PLACED WITHOUT LEGITIMATE CAUSE
We tossed sheets over our heads to be seen. Ghosts.
The only vacancy we knew. We were columns
of calcium deposits rising from a floor of unknowing.
Stalagmites. Growing toward our mirrored ceiling
counterpart—easy to think ourselves them. Stalactites.
Every moist hole keeps what is nameless.
Caves. Hold the history of water. Know the way
hollow openings lead to a surface, the way a girl’s
knees know clutching tree bark will keep
her from falling. Go ahead, say what you are:
Tomboy. Skipping stone. Christmas letter. Circle we draw
around ourselves. Gay says nothing of chopsticks.
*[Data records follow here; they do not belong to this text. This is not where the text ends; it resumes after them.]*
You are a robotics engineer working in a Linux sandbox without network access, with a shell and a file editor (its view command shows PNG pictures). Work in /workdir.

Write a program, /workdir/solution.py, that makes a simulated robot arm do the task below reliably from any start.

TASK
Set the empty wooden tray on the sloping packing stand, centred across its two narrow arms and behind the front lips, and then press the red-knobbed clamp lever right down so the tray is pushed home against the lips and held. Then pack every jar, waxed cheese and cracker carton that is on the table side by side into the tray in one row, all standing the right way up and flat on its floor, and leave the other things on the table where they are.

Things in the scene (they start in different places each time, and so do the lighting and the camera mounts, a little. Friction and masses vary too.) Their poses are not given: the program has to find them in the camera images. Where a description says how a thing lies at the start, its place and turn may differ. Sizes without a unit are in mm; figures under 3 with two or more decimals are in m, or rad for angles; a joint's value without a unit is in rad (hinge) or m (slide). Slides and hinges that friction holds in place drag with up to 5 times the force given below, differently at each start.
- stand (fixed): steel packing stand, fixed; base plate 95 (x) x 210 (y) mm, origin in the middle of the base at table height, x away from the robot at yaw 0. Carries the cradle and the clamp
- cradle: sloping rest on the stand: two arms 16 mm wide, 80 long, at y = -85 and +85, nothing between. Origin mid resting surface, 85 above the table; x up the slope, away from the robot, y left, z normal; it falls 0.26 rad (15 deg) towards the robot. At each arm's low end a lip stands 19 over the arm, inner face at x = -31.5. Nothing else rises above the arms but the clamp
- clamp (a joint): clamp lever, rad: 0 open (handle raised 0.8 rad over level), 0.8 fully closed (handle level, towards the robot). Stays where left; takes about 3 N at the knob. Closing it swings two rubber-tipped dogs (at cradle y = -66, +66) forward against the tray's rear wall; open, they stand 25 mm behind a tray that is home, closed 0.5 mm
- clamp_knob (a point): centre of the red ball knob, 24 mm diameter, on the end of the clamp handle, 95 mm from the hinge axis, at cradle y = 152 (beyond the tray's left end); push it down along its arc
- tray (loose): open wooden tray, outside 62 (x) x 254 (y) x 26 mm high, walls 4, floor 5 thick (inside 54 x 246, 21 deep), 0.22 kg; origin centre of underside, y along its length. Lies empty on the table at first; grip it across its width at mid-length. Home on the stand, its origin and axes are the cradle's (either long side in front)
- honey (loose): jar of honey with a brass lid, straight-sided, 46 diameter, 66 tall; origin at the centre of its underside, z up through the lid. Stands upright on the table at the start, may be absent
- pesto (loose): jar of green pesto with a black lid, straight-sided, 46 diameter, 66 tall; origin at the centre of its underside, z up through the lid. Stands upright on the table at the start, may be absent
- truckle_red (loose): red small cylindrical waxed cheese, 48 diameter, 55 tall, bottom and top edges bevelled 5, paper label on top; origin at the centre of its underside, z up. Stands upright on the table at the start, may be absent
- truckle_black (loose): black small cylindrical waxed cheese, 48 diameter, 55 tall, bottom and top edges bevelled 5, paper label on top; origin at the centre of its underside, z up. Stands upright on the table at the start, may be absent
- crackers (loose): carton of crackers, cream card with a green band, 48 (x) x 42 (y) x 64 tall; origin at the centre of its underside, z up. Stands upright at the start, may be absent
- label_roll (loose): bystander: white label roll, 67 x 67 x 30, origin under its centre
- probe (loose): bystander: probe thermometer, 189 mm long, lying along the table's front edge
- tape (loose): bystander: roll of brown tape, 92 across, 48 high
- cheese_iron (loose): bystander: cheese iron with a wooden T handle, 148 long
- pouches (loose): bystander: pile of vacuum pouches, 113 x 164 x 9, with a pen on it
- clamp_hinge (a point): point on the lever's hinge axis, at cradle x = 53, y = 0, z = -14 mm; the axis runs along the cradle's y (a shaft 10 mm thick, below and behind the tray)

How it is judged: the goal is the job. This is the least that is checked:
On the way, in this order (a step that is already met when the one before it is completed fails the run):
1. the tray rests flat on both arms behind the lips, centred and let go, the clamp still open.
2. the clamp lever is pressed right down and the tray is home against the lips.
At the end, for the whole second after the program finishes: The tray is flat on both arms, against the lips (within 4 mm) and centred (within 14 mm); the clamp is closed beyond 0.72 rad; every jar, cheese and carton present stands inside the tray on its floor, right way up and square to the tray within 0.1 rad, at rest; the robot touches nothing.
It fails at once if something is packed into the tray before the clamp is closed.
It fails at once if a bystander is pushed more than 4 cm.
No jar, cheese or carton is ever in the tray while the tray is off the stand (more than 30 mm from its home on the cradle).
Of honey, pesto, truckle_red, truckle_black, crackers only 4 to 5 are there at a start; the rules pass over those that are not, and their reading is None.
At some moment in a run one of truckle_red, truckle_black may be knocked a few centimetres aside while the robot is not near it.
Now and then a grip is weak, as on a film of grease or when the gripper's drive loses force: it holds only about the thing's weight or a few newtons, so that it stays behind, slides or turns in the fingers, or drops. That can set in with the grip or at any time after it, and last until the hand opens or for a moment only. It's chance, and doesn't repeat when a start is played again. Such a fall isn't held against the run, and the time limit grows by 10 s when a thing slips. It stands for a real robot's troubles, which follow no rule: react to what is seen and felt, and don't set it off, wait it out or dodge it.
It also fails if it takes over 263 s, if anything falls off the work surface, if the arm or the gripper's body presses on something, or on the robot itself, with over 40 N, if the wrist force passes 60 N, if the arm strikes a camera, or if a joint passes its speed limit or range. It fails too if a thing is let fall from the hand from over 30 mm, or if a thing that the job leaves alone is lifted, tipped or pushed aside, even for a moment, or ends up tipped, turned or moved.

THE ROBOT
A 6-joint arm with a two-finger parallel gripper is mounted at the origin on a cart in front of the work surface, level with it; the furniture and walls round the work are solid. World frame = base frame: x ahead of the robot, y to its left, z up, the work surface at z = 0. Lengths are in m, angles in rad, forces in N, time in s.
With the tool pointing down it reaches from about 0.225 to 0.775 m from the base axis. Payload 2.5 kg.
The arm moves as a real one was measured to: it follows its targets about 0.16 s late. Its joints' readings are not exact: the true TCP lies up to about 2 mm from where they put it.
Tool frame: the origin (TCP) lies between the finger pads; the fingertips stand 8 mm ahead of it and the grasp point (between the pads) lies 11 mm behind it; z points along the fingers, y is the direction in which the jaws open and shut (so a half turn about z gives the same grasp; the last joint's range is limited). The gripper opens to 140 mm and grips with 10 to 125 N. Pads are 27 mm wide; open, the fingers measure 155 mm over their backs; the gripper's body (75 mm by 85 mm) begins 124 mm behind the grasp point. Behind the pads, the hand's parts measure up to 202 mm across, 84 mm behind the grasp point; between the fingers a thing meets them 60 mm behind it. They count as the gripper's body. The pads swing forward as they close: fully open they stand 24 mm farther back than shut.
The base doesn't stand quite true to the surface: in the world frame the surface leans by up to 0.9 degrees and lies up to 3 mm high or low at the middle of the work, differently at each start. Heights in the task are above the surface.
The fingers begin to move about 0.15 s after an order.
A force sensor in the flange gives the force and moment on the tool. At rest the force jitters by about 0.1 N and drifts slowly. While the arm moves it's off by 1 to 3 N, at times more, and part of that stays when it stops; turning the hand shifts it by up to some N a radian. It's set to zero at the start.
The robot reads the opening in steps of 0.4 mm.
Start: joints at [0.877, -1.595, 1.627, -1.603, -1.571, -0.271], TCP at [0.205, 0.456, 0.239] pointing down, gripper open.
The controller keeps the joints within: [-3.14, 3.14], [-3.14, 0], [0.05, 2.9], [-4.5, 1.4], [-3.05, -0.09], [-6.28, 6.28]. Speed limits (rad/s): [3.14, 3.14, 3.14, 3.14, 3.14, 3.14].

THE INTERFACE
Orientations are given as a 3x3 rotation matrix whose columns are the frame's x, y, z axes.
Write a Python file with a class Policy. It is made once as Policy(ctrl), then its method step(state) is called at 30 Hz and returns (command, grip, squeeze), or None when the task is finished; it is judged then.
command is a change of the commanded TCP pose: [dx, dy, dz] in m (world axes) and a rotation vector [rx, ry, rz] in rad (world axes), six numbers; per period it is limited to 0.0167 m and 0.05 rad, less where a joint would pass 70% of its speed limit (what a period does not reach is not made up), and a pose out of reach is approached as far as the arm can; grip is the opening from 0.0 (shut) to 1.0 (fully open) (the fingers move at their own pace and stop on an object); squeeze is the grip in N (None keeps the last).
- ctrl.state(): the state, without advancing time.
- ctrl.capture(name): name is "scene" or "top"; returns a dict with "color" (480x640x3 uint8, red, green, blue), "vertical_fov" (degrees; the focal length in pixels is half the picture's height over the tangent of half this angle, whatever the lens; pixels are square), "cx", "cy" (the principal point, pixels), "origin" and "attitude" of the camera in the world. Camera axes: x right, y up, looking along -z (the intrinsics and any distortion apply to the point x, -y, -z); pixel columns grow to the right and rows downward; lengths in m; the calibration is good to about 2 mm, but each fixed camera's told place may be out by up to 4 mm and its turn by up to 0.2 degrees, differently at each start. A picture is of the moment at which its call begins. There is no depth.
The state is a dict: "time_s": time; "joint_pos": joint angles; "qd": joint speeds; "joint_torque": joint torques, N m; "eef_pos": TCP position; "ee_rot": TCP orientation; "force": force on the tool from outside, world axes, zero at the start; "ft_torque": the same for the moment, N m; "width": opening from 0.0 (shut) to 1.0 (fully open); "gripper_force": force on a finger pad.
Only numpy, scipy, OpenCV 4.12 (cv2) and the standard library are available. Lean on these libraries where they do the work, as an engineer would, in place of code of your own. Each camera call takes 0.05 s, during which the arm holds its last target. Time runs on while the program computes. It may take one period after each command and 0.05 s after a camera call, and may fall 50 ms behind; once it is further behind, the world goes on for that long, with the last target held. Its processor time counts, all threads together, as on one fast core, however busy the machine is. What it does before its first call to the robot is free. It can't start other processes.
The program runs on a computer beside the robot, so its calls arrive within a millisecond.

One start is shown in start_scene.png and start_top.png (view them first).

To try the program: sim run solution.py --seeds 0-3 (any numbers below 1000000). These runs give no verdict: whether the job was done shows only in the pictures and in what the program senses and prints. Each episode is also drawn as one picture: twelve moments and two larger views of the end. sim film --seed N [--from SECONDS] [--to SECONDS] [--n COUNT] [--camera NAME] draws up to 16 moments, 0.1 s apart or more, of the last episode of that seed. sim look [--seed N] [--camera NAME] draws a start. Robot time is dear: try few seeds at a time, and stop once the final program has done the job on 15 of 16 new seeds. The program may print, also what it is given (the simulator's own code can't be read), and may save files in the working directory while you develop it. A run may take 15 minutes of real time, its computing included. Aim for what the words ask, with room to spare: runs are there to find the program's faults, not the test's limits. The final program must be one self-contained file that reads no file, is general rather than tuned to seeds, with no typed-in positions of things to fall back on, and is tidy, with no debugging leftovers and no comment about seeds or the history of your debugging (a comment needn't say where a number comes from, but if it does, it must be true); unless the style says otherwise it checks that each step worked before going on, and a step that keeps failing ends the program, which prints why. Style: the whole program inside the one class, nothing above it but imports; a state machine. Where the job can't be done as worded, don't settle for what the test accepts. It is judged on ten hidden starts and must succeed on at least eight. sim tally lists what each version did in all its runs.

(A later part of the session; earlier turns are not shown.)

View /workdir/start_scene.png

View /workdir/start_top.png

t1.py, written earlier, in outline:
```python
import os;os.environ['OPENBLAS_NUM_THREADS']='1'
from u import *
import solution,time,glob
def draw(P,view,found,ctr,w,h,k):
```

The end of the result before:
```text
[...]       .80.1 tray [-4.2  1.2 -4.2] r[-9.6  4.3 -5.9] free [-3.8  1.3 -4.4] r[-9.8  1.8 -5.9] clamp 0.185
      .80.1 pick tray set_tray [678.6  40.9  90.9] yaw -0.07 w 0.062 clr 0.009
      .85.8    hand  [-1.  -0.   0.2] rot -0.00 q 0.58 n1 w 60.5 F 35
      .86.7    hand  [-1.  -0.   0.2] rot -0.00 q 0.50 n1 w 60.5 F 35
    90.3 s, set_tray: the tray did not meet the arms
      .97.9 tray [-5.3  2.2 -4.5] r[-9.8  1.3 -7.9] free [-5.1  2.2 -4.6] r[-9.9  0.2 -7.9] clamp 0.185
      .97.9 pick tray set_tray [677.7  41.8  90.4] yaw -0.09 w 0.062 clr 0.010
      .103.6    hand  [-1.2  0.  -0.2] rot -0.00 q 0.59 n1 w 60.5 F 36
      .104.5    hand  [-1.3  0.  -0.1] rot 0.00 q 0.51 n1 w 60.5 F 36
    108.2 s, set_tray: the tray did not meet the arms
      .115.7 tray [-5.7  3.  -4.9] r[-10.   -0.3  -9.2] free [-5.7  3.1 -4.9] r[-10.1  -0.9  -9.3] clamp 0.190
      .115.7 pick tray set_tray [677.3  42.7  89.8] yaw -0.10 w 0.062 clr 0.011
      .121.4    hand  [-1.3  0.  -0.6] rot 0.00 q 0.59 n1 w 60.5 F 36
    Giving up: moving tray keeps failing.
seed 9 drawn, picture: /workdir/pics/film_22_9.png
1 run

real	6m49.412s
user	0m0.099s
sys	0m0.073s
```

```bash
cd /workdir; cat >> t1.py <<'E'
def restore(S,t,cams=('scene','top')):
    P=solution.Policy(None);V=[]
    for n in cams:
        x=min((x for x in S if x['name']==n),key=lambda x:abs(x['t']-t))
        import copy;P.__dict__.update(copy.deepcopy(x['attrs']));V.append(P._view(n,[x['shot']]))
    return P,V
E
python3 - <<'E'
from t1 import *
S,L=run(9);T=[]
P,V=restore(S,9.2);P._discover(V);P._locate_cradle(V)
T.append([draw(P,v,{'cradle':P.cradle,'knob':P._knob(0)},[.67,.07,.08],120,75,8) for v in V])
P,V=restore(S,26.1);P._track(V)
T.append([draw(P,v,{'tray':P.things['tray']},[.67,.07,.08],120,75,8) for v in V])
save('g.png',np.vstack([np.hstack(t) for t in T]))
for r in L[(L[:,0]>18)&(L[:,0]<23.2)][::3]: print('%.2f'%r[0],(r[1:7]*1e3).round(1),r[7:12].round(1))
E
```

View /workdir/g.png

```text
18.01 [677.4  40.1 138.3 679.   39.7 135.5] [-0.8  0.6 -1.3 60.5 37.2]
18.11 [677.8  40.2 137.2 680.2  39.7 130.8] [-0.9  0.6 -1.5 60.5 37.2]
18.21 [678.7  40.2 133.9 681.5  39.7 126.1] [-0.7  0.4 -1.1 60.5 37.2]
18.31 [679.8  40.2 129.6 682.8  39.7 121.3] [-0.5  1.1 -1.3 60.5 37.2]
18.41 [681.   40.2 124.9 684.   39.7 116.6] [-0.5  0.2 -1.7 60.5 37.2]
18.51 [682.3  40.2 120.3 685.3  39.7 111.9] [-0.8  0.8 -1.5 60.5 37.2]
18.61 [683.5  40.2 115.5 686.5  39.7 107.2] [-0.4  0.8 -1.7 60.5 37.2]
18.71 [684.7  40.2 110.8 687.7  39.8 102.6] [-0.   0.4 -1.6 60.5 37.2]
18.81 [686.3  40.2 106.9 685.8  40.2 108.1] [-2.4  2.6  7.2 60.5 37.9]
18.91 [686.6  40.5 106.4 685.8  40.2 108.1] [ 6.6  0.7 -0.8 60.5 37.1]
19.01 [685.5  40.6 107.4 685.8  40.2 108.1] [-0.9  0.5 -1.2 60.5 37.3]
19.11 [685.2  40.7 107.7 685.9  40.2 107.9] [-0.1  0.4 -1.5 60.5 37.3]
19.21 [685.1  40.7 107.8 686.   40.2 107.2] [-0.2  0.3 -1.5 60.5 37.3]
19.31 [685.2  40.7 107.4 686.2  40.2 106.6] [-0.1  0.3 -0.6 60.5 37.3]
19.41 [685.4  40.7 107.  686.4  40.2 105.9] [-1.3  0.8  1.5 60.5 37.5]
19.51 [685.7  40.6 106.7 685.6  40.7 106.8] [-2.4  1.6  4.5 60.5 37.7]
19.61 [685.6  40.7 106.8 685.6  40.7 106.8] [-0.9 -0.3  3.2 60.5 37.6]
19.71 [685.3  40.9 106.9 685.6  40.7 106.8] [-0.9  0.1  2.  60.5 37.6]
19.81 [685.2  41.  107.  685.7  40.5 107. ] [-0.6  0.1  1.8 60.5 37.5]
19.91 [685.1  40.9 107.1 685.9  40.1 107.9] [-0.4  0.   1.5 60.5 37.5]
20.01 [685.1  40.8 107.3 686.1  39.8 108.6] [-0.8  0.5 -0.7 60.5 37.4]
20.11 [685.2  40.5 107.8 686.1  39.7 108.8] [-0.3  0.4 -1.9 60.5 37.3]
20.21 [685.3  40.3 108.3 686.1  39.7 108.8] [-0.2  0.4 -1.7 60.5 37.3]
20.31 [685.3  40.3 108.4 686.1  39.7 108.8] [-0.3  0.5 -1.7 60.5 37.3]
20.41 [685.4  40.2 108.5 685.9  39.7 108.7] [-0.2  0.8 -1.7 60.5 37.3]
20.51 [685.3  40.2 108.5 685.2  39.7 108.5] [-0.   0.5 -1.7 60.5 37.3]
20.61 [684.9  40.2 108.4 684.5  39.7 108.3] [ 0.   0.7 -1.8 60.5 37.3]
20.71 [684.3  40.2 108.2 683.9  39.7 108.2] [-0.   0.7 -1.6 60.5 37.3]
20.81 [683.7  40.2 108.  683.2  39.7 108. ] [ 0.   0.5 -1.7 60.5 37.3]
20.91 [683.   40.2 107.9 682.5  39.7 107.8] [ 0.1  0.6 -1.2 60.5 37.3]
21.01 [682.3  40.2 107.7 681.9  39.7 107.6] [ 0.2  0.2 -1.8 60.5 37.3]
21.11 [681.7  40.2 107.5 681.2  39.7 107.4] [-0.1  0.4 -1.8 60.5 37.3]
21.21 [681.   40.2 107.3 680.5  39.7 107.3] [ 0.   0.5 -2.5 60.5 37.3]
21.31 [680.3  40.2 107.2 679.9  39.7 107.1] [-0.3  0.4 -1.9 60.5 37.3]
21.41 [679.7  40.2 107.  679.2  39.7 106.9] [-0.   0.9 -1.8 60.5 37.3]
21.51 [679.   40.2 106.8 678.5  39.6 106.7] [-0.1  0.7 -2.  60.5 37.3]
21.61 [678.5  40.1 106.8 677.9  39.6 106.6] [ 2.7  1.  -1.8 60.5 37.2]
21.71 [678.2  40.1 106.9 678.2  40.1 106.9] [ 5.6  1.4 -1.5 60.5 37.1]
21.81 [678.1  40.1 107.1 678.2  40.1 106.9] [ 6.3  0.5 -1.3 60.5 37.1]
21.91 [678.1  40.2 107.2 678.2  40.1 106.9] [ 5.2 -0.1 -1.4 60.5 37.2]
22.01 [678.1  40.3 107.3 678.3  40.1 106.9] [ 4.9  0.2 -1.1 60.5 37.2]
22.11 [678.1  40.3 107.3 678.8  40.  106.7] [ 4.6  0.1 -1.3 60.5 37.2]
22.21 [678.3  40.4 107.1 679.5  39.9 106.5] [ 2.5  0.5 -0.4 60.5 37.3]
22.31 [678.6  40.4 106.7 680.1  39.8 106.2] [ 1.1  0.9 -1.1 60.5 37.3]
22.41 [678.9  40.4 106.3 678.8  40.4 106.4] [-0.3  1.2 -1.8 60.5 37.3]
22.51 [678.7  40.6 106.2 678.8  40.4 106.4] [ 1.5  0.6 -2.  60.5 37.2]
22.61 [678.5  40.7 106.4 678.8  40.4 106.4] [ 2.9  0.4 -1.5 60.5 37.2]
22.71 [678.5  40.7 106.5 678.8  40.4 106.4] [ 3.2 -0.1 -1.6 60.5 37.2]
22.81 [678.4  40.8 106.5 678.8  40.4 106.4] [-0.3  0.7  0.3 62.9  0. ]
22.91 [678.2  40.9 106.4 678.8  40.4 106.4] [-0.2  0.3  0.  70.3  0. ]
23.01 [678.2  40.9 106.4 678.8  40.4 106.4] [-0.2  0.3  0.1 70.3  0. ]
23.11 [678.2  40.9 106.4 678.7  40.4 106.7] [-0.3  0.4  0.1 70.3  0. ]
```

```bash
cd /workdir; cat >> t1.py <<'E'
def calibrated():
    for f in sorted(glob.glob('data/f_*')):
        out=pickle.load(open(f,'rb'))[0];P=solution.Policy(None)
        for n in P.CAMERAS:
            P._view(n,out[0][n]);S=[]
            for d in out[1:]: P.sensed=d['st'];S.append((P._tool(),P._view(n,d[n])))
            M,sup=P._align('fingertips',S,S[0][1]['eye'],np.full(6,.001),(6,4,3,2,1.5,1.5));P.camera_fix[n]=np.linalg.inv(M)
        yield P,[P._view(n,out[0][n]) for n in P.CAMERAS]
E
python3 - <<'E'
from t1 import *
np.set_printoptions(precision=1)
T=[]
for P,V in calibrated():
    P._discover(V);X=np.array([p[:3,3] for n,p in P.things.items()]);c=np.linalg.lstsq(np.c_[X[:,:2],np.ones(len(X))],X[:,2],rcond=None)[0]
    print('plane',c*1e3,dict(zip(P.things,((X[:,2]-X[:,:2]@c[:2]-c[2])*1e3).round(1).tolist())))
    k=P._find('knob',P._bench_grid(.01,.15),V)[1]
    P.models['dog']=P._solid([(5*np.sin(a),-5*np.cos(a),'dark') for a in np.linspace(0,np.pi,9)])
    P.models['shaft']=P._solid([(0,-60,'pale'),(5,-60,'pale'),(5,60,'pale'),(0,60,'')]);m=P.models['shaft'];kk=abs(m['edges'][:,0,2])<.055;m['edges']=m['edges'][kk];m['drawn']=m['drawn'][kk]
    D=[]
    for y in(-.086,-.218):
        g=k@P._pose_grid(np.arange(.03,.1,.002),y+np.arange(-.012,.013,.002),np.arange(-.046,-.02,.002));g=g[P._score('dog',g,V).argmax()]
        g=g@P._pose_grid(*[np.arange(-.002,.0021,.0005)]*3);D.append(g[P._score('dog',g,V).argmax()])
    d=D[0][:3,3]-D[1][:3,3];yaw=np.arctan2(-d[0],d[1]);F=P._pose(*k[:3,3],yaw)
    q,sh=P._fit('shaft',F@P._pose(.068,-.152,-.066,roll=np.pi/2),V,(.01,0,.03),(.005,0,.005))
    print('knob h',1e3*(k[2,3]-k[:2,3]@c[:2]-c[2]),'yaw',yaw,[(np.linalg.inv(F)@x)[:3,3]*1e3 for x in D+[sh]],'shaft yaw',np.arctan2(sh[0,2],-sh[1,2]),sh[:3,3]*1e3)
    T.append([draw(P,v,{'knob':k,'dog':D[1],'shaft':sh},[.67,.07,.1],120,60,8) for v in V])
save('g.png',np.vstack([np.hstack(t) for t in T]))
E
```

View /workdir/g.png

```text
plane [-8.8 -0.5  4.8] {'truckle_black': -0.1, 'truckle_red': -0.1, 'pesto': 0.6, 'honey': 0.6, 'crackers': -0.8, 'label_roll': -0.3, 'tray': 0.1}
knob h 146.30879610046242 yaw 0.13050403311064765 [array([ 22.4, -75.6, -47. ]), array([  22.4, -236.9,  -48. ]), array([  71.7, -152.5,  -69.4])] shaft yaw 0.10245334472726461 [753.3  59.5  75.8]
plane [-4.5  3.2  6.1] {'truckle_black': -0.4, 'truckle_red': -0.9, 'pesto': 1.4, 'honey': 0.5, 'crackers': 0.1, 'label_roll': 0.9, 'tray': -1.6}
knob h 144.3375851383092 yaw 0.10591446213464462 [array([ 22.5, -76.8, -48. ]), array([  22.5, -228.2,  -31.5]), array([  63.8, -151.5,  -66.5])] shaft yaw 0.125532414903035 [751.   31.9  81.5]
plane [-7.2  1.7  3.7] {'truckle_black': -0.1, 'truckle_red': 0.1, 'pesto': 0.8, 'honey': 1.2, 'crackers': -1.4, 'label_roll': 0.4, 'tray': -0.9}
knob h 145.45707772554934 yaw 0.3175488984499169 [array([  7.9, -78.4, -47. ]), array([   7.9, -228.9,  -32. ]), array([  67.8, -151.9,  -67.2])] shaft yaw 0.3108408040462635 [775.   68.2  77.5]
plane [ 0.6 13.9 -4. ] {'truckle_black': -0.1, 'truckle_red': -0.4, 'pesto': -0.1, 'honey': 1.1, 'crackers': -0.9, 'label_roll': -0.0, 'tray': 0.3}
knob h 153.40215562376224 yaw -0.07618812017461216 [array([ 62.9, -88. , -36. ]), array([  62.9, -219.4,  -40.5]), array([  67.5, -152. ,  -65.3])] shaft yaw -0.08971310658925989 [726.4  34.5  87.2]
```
We crack open fortune cookies, pluck a white
paper promise: Fear plus coincidence equals paranoia.
SUNDAY’S CONVERSATION WITH MY FRIEND TOM
As certain as he feels the grain of his unfinished hardwoods beneath his feet,
he knows death
brings burial, burial
brings decomposition.
I tell him I recently heard the Rimpoche say, Anesthesia is not freedom.
He tells me he quit his Buddhist group
because, They believe
in reincarnation.
It’s something he cannot swallow,
somewhere he cannot hide,
someplace he will not go.
He says he cannot, accept chanting.
Some people have magical thinking, they believe if they do it,
something will change.
I say,
It could.
He says,
Anesthesia is not freedom.
So why do you think marijuana should be legalized? I ask.
After all, if you call faith in everlasting life a lie to subdue death anxiety,
why should pot be allowed to subdue life anxiety?
He says,
Anesthesia is not freedom.
But it helps.
MORNING STRANGERS
My dog’s so distracted by hunting out cat paws in the snow he can’t
poop. His nose leads, I lean my shoulders and back, back. We make
our way like this. The street lamps’ dull light stripes our way past
the dark bank building with one office light on which means she’s
there. The lone woman, whose profile I’ve come to know, her face
pressed into her computer screen, the same way I lean forward
toward the windshield driving on a snowy night. Or how I force my
camera out the car window to capture swaying dune grasses in
summer. The vastness of all those hills and sand. I wonder what it is
that the bank lady is trying to get so close to. Or the guy who hustles
down the middle of the road in the dark, his body slant into a grocery
cart full of plastic bags piled higher than his head. Rolling metal
wheels and all those tin cans clanking. He is rattling too. Which
makes me think of ecstatic chanting or a bonfire or trying to swallow
the tequila worm.
BIO: Cindy Ostuni is a Clinical Social Worker and writer living in Syracuse, NY. She is a current student of the Syracuse Downtown Writer’s Center Pro Program for poetry. Her work has been published in The Stone Canoe, the Reader’s Write section of The Sun Magazine, and is forthcoming in The Pinch Journal.